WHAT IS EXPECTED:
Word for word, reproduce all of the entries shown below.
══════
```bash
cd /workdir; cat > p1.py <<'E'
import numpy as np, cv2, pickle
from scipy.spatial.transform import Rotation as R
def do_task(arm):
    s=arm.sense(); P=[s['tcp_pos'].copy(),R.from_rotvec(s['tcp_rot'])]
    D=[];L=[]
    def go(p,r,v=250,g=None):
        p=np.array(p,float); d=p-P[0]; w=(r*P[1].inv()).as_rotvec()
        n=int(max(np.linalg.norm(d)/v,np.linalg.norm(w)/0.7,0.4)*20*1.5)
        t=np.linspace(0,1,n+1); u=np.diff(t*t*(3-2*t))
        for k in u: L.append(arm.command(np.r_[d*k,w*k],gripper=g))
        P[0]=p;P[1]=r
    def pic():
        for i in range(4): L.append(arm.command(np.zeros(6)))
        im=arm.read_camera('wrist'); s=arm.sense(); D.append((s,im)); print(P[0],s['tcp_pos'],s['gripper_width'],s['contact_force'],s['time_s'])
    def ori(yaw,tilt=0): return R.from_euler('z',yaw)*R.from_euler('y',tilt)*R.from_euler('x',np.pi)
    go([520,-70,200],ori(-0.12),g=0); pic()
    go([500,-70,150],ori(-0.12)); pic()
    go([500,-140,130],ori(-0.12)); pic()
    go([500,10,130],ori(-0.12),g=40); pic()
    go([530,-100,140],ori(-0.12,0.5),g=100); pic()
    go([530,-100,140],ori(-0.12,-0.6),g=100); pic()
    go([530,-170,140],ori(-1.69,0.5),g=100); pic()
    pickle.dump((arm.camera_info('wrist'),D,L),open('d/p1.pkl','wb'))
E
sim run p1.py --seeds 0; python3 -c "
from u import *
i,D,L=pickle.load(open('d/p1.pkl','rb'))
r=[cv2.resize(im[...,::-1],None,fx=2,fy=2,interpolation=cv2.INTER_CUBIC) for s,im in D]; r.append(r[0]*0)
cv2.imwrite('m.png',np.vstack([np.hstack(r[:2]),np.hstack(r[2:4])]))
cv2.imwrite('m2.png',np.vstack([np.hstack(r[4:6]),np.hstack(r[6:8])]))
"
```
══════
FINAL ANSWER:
```bash
cd /workdir; cat > p1.py <<'E'
import numpy as np, cv2, pickle
from scipy.spatial.transform import Rotation as R
def do_task(arm):
    s=arm.sense(); P=[s['tcp_pos'].copy(),R.from_rotvec(s['tcp_rot'])]
    D=[];L=[]
    def go(p,r,v=250,g=None):
        p=np.array(p,float); d=p-P[0]; w=(r*P[1].inv()).as_rotvec()
        n=int(max(np.linalg.norm(d)/v,np.linalg.norm(w)/0.7,0.4)*20*1.5)
        t=np.linspace(0,1,n+1); u=np.diff(t*t*(3-2*t))
        for k in u: L.append(arm.command(np.r_[d*k,w*k],gripper=g))
        P[0]=p;P[1]=r
    def pic():
        for i in range(4): L.append(arm.command(np.zeros(6)))
        im=arm.read_camera('wrist'); s=arm.sense(); D.append((s,im)); print(P[0],s['tcp_pos'],s['gripper_width'],s['contact_force'],s['time_s'])
    def ori(yaw,tilt=0): return R.from_euler('z',yaw)*R.from_euler('y',tilt)*R.from_euler('x',np.pi)
    go([520,-70,200],ori(-0.12),g=0); pic()
    go([500,-70,150],ori(-0.12)); pic()
    go([500,-140,130],ori(-0.12)); pic()
    go([500,10,130],ori(-0.12),g=40); pic()
    go([530,-100,140],ori(-0.12,0.5),g=100); pic()
    go([530,-100,140],ori(-0.12,-0.6),g=100); pic()
    go([530,-170,140],ori(-1.69,0.5),g=100); pic()
    pickle.dump((arm.camera_info('wrist'),D,L),open('d/p1.pkl','wb'))
E
sim run p1.py --seeds 0; python3 -c "
from u import *
i,D,L=pickle.load(open('d/p1.pkl','rb'))
r=[cv2.resize(im[...,::-1],None,fx=2,fy=2,interpolation=cv2.INTER_CUBIC) for s,im in D]; r.append(r[0]*0)
cv2.imwrite('m.png',np.vstack([np.hstack(r[:2]),np.hstack(r[2:4])]))
cv2.imwrite('m2.png',np.vstack([np.hstack(r[4:6]),np.hstack(r[6:8])]))
"
```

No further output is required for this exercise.